Thus, according to this definition medium of exchange and store of money, both are considered as the importance of money. This is known as ‘M2‘ in America and ‘M3‘ in Britain and India. Thus M3 = Currency + Demand deposits with commercial Banks + Time deposit.


M3 = M1 + Time Deposits

(3) Gurley and Shaw Approach:

This is the broadest approach for the measurement of the supply of money. This has been produced by Gurley and Shaw. According to them, in the supply of money the above stated ‘M2‘ the deposit of the savings bank and other deposits are considered.

While discussing all three approaches of the supply of money, the definition of money should be based on the enforcement of the monetary policy of a particular country. The first definition gives stress on the exchange of money where as the second definition is appropriate for the enforcement of the monetary policy. As regards the third definition, it is impractical as it is extremely widespread.

Term Paper # 2. Who Supplies Money?


At present government, central bank as well as commercial banks supplies the money. In India the central bank is the Reserve Bank of India, in India one rupee coins are issued by the finance ministry of the Government of India. Reserve Bank of India is the central bank of India. Currencies are issued by Reserve Bank of India on the bases of Minimum Reserve System.

Reserve Bank has to keep gold and foreign securities worth Rs. 200 crores in Reserve Fund. Out of this gold must be valued of Rs. 115 crores. Commercial bank creates credit or supply or supply of money on the bases of demand deposit. Expansion or contraction of supply of money depends upon the monetary policy of the Reserve Bank of India.

Term Paper # 3. Measures & Components of Money Supply in India:

Till April 1977, the traditional approach was adopted in India for the measurement of money, in which only currency with people and demand deposit were included. But after April 1977, Reserve Bank has adopted the new method to measure the supply of money. These four methods are the components of the measurement of supply of money, which have been defined as M1, M2, M3 and M4.


(1) M1, Measurement:

According to this measurement M1 = Currency with public (c) + Demand Deposit (DD) + other deposit with RBI (OD)

Here, C = currency with public (Paper money & coins)
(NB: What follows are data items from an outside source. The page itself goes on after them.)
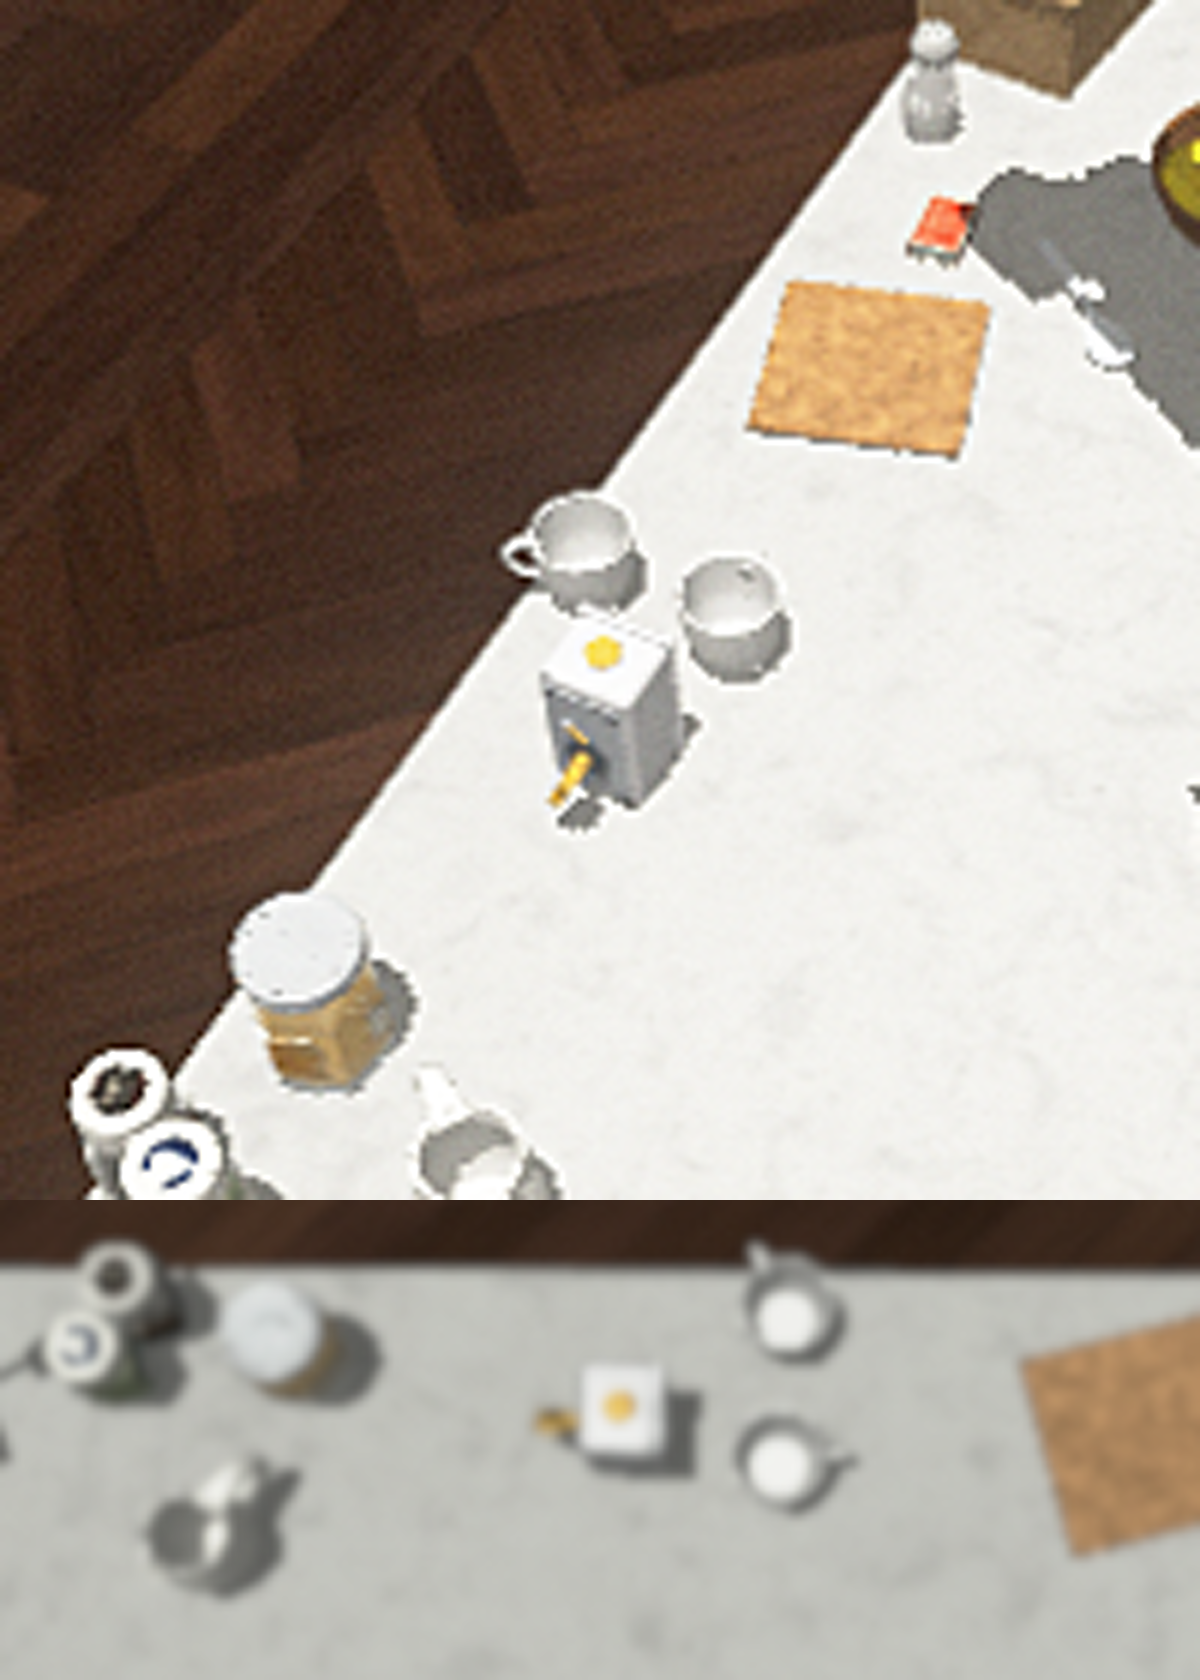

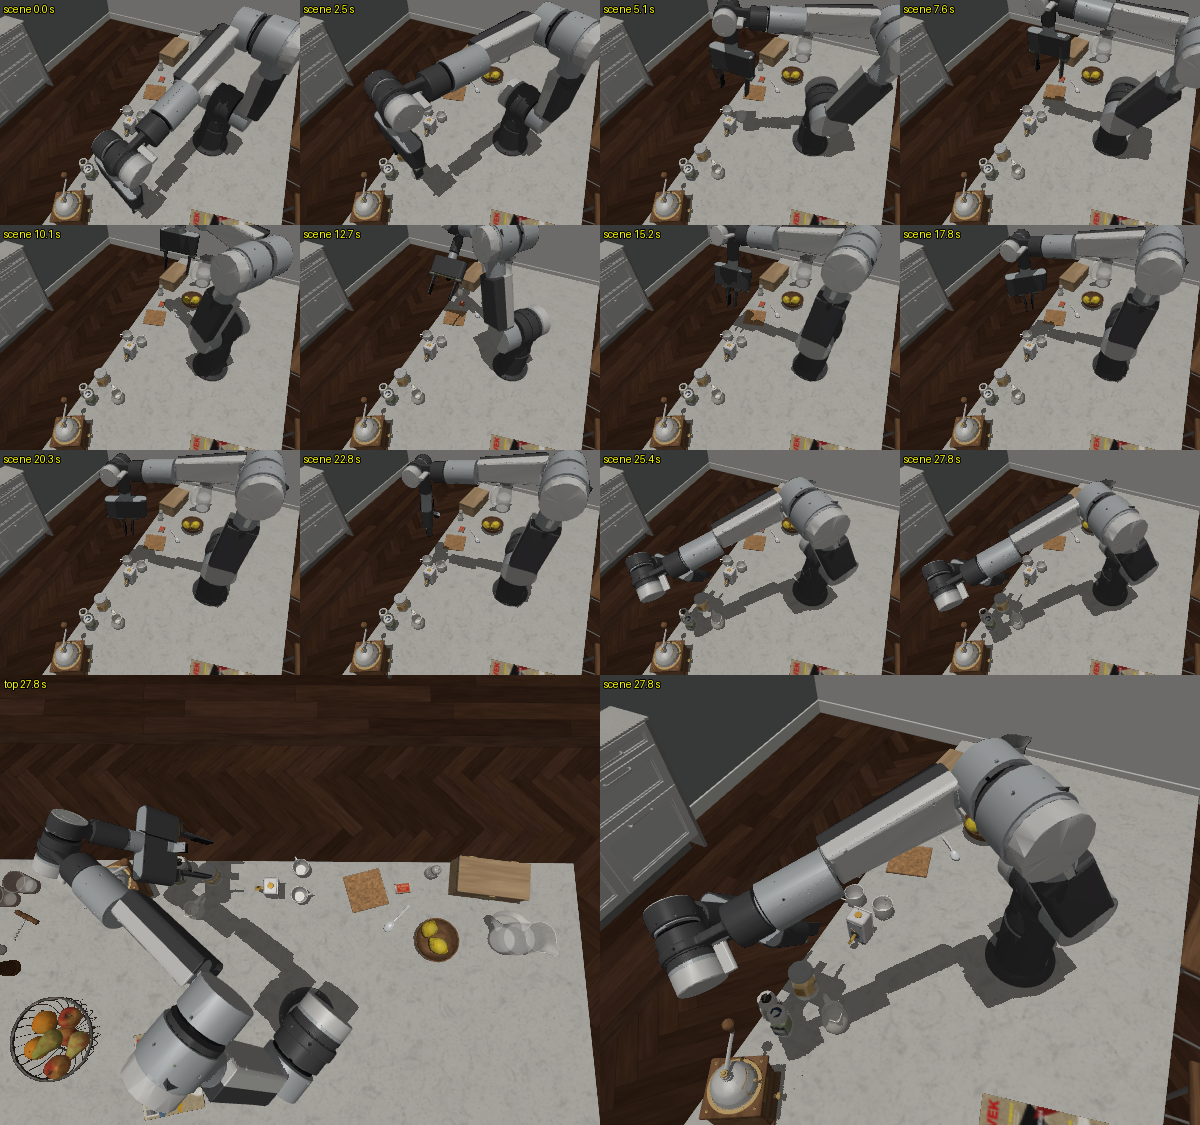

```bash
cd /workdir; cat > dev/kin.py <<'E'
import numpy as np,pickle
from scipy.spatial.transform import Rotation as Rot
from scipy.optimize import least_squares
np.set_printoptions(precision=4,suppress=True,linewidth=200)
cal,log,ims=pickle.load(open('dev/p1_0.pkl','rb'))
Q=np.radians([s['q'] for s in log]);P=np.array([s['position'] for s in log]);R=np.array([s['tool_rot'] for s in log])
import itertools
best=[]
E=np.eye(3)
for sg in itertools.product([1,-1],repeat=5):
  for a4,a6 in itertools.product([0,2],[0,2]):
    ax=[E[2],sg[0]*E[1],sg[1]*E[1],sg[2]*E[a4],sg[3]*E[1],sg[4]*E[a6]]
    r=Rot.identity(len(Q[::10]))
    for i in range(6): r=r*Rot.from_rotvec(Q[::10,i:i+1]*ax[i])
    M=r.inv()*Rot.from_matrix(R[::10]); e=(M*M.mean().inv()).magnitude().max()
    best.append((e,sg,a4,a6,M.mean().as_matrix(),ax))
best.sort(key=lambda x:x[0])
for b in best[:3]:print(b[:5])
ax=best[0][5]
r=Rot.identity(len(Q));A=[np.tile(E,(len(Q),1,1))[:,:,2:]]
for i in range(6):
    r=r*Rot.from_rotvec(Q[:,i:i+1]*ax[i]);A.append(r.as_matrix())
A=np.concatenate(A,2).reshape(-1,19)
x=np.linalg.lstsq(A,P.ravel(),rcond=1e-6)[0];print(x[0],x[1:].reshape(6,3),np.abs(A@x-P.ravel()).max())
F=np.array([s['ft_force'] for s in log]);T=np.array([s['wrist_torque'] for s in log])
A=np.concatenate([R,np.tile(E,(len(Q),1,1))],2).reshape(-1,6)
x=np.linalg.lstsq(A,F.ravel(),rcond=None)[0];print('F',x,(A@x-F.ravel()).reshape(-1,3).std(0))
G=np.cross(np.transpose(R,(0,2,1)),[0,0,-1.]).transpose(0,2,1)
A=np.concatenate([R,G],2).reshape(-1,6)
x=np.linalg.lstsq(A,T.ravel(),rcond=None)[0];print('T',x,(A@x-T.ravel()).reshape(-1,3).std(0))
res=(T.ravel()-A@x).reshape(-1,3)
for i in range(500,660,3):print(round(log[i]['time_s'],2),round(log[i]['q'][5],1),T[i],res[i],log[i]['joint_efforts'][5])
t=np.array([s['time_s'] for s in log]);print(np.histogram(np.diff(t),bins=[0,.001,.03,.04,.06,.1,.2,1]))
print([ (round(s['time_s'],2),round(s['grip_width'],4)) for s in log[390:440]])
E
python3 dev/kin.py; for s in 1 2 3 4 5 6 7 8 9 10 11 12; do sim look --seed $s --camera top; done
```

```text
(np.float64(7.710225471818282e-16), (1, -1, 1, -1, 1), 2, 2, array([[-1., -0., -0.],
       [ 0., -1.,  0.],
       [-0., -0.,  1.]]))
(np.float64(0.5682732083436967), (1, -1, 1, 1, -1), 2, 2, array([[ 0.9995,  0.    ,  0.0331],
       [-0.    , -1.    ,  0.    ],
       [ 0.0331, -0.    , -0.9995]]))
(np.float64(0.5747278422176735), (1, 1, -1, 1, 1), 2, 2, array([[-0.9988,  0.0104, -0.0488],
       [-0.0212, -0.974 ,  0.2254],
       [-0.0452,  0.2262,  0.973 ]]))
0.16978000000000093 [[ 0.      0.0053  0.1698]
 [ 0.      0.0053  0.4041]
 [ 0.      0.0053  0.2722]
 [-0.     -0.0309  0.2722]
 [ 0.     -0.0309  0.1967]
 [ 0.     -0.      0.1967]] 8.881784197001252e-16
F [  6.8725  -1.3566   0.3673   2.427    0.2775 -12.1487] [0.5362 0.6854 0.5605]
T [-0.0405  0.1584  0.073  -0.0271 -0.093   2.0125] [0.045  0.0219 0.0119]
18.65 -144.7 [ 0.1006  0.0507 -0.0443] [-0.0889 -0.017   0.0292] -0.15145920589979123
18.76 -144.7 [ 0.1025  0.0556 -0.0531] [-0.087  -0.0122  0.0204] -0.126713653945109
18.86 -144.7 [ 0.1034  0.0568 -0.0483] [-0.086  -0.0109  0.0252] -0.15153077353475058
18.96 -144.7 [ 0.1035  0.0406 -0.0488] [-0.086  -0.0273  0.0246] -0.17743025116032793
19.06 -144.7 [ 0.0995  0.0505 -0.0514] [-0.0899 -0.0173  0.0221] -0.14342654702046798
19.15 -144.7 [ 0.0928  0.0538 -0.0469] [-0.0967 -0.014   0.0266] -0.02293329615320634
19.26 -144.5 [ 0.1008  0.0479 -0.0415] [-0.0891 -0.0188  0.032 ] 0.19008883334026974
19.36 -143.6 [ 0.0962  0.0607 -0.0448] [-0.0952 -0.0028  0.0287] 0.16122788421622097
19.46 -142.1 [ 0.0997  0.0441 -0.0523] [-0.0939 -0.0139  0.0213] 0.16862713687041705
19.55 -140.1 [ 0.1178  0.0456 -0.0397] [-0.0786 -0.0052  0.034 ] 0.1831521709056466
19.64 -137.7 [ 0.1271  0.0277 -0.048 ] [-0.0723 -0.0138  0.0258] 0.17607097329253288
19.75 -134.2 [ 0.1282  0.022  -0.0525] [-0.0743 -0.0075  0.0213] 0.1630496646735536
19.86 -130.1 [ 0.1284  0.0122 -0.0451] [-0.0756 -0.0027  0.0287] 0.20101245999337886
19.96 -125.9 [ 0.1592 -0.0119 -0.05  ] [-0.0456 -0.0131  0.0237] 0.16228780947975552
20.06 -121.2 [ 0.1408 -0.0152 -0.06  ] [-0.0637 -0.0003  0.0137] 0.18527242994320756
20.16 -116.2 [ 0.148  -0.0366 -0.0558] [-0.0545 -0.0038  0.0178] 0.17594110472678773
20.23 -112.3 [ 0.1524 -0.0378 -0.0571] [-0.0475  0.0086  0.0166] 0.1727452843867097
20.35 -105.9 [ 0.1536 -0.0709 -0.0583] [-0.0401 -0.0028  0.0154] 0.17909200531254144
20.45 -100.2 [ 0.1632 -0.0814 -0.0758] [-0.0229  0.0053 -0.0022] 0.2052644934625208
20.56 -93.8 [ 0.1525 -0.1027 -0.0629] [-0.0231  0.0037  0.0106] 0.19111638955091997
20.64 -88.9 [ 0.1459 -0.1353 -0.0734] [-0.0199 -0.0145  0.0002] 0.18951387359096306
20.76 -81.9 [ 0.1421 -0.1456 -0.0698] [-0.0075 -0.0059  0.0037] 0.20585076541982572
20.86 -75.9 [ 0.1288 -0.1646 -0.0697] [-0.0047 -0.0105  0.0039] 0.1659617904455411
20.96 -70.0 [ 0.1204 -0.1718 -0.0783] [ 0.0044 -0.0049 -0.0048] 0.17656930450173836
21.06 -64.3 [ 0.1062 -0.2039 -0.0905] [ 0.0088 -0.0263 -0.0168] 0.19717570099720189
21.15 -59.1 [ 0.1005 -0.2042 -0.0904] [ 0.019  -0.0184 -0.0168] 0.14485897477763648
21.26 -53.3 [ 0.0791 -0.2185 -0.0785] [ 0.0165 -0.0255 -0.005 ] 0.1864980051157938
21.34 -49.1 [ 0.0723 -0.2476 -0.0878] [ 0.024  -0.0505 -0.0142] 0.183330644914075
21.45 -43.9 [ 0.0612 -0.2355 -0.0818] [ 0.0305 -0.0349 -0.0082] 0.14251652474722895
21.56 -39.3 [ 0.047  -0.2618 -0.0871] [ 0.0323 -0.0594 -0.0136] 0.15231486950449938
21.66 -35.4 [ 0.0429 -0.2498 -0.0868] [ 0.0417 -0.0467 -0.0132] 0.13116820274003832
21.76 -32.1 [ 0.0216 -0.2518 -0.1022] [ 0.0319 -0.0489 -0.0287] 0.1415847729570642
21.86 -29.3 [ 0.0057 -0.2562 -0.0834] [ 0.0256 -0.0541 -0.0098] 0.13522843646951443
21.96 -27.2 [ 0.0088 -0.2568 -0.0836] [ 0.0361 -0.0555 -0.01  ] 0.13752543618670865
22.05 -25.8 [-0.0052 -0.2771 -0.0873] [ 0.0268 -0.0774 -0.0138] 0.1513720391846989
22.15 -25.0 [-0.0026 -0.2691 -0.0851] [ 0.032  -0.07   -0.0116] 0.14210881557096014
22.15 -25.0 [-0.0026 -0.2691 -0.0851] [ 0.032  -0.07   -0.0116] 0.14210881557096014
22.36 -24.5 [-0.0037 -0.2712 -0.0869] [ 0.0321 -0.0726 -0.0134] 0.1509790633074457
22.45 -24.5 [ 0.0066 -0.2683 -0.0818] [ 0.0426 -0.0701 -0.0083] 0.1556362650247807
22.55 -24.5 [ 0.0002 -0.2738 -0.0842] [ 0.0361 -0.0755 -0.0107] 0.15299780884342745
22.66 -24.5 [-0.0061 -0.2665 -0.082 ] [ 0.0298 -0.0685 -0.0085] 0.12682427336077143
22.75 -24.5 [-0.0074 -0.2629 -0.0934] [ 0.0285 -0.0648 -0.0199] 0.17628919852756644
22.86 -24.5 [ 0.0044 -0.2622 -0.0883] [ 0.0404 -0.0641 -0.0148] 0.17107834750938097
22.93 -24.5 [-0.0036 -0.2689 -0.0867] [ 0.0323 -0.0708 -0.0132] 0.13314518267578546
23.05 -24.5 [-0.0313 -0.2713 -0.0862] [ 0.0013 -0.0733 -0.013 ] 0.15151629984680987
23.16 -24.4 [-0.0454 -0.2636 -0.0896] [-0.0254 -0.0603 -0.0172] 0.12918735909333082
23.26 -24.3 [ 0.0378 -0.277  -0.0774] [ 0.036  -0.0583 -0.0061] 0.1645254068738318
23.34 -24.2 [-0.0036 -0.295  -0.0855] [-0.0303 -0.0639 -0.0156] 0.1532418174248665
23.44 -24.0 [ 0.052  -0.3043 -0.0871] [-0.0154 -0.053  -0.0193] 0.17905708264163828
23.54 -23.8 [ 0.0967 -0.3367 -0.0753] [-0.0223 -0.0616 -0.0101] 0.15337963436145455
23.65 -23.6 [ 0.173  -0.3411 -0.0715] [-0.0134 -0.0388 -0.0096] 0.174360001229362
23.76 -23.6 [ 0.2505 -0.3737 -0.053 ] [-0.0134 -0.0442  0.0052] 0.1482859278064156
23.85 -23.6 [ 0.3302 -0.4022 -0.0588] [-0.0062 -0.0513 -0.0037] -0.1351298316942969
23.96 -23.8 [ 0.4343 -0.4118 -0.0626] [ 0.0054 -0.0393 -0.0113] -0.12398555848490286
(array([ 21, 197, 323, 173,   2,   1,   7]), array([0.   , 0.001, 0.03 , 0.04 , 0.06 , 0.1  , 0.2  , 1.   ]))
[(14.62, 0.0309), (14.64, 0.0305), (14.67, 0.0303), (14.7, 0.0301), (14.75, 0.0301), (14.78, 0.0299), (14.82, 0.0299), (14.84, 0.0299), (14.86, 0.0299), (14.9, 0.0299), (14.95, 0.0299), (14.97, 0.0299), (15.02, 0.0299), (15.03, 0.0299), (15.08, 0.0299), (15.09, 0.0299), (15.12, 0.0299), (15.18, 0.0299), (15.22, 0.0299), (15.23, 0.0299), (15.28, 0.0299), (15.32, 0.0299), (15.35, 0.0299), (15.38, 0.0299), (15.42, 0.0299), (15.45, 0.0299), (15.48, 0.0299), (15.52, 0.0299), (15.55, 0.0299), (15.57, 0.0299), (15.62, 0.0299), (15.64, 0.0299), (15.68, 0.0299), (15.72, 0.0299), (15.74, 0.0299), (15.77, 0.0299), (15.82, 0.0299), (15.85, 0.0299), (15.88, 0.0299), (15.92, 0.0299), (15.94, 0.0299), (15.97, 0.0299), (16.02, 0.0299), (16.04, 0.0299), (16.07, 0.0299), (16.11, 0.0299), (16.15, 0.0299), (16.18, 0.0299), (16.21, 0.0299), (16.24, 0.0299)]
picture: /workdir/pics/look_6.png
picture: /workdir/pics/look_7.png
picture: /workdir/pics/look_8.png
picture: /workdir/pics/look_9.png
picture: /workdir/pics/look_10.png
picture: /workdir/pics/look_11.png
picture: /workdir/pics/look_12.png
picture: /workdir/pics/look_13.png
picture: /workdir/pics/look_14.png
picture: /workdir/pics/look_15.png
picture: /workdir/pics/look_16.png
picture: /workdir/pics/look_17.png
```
DD = Demand Deposit, deposited with the commercial bank, which can be withdrawn by cheques.


OD = other deposit, which includes:

(i) Time deposits of Public sector financial institutions such as IDBI with RBI

(ii) Demand Deposits of foreign central banks and foreign government with RBI

(iii) Demand Deposits of International Financial Institutions such as IMF and World Bank. But OD certainly does not include the deposits of RBI and the deposits of the banking system of the country under RBI.

(2) M2 Measurement:

As compared to M1, this one is broader measurement of the supply of money. In this approach the savings with the post office are also included along with all the components of M1. Thus, M2 = M1 + Savings deposits with post office saving banks.


(3) M3 Measurement:

As compared of M1, M3 is also broader approach of the supply of money. In this approach along with all the components of M1 the term deposit of people with the commercial banks are included.

M3 = M1 + Term deposits with commercial banks.

(4) M4 Measurement:

This is the broadest concept of the supply of money. In this approach along with all the components of M3 all the deposits with the post offices (excluding NSC) are included.

M4 = M3 + Total deposits with post office (excluding NSC)


= M3 + all deposits with post office-NSC

Thus among the above concepts, M1, and M2 are the narrow approach of the supply of money, whereas M3 and M4 are broader concept but there is less liquidity of money in this concept also.

M3 has a great importance among the above four measurement. On the bases of this measurement Reserve Bank publishes the data. In these days Reserve Bank gives priority to M3 measurement, because it includes currency with the public and deposits with bank, which helps to prepare the credit budget for credit policy. Chakrabarti Committee had also recommended this measurement. Thus, M3 is a standard measurement in India like the developed country.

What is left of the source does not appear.